Figure 3. A Schematic representation of the Mad2 protein region with Chk1 phosphorylatable sites and the C-terminally truncated part with no phosphorylatable sites (1–110). (B–D) In vitro kinase assay using wt recombinant GST-Chk1 in the presence of 32γ ATP and the positive recombinant substrate GST-Cdc25C, the putative recombinant substrate GST-Mad2 wt, the mutated proteins S195A/T136A and the DEL1–110 (B), the mutated proteins S114A, S120A and S185A (C) and the mutated form in 4 and 6 phosphorylatable sites (D). GST, negative control. Left: SDS-PAGE stained with comassie blue. Right: autoradiography.
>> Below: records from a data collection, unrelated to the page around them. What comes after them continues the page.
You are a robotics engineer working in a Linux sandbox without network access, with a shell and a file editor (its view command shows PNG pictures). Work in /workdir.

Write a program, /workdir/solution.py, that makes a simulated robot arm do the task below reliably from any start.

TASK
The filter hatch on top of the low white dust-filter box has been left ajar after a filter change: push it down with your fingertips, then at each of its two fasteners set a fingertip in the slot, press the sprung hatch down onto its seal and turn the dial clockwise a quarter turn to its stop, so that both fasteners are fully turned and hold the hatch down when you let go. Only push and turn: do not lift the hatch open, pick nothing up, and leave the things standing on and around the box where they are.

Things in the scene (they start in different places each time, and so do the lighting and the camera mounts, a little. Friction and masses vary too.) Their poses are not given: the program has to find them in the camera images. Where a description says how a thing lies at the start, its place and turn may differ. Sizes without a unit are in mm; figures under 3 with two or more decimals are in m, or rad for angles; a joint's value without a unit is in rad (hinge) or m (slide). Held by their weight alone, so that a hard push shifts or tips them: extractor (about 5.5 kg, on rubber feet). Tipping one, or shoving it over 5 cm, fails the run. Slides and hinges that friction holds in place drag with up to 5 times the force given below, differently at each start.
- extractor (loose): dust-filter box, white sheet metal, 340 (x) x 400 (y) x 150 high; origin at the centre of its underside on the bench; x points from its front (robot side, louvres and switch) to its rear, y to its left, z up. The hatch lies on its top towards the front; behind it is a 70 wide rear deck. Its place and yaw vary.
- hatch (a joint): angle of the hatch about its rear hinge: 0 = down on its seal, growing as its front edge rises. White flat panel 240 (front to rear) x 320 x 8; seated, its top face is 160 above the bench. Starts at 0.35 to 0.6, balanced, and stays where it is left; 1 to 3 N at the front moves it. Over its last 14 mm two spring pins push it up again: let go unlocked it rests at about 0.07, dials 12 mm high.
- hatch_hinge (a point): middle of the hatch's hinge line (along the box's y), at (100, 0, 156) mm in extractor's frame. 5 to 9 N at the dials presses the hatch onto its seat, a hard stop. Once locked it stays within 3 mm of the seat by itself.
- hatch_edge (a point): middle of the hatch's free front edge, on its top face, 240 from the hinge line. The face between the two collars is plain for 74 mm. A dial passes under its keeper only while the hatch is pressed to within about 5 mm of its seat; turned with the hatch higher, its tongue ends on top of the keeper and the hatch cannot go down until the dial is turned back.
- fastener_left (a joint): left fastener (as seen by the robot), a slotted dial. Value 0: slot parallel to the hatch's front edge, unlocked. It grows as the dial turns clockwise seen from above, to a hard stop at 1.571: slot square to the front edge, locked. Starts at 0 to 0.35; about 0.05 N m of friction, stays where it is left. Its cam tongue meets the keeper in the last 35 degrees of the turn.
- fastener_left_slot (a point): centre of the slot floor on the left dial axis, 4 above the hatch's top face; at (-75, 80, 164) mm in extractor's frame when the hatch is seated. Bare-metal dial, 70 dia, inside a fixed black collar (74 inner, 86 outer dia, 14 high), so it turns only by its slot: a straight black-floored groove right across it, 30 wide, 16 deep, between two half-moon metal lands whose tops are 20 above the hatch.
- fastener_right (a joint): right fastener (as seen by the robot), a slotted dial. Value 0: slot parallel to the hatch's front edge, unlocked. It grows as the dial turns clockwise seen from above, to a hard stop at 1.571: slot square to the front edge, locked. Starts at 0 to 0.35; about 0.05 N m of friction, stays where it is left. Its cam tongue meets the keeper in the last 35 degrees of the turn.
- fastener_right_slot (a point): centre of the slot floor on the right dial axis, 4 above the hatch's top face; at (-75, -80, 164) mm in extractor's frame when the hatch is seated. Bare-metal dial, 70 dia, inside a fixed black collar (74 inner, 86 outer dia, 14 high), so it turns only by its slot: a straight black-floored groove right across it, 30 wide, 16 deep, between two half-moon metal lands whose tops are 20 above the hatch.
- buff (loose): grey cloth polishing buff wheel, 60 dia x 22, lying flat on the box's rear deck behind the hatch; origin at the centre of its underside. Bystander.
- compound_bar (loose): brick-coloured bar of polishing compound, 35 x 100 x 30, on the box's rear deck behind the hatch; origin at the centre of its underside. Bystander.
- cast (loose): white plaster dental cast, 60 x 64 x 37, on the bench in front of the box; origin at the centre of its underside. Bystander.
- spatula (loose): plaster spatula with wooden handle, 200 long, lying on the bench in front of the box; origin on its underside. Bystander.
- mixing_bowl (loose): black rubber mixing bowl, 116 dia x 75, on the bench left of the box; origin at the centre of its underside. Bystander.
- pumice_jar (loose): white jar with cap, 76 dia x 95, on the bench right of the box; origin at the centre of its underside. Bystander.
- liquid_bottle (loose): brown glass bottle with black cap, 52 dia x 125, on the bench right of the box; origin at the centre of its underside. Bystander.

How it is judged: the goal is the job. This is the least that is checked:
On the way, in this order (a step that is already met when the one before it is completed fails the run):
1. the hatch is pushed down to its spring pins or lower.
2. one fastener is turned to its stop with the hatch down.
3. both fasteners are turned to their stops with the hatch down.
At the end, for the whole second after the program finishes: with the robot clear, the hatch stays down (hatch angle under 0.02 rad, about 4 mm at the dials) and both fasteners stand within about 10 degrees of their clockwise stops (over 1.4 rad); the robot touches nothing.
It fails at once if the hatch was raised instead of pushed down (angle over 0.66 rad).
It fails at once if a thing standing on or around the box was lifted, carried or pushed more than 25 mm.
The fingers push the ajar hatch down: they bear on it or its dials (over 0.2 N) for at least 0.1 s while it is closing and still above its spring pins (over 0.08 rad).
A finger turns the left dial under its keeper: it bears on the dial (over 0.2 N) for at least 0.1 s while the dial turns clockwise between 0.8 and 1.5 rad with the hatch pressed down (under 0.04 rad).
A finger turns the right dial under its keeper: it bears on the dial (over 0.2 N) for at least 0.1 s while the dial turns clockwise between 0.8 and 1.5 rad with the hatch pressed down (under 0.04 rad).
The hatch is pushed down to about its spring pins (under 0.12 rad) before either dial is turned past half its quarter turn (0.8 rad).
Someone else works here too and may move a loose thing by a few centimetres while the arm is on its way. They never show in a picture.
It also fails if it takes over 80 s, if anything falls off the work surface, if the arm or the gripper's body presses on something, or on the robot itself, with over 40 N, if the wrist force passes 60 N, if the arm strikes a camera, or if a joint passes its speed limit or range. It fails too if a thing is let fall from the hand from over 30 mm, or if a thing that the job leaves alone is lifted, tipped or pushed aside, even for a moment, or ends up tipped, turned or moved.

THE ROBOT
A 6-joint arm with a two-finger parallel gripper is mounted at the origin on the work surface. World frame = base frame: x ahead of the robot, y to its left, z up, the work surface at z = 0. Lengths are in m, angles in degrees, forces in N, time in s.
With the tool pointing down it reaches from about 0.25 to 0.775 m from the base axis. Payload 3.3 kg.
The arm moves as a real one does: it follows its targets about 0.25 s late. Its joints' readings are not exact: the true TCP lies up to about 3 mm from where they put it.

Figure 3D. See Figure 3 legend.

Figure 4. (A) Western blot analysis of pS345-Chk1, pS317-Chk1, Chk1, Mad2 and Ran in U2OS cells 24 h after treatment with 30 µM of DDP and in untreated cells. (B) Analysis of DNA content by FACS 24 h after the end of treatment with 30 µM of DDP and in untreated samples. (C) Chk1, Mad2 and DAPI staining in U2OS cells. Merge 1: Mad2 and Chk1 overlay. Merge 2: Chk1, Mad2 and DAPI overlay. (D) Exogenous (Flag-Chk1) and endogenous Chk1 immunoprecipitation from cell extracts of U2OS overexpressing Flag-Chk1 and Mad2, either untreated or 24 h after treatment with 30 µM DDP using a rabbit polyclonal Chk1 antibody. Immunoprecipitation with Rabbit IgG: negative control of the experiment. Immunoprecipitates probed by western blot analysis for Chk1 and Mad2 protein levels. Inputs: total cell extracts, either untreated or treated with DDP (the experiment showed is representative of two independent experiments). (E) Exogenous Flag-Mad2 immunoprecipitation from cell extracts of U2OS overexpressing Flag-Mad2 and HA-Chk1, using a mouse monoclonal Flag antibody. Immunoprecipitation with Mouse IgG: negative control of the experiment. Immunoprecipitates probed by western blot analysis for Chk1 and Mad2 protein levels. Inputs: total cell extracts.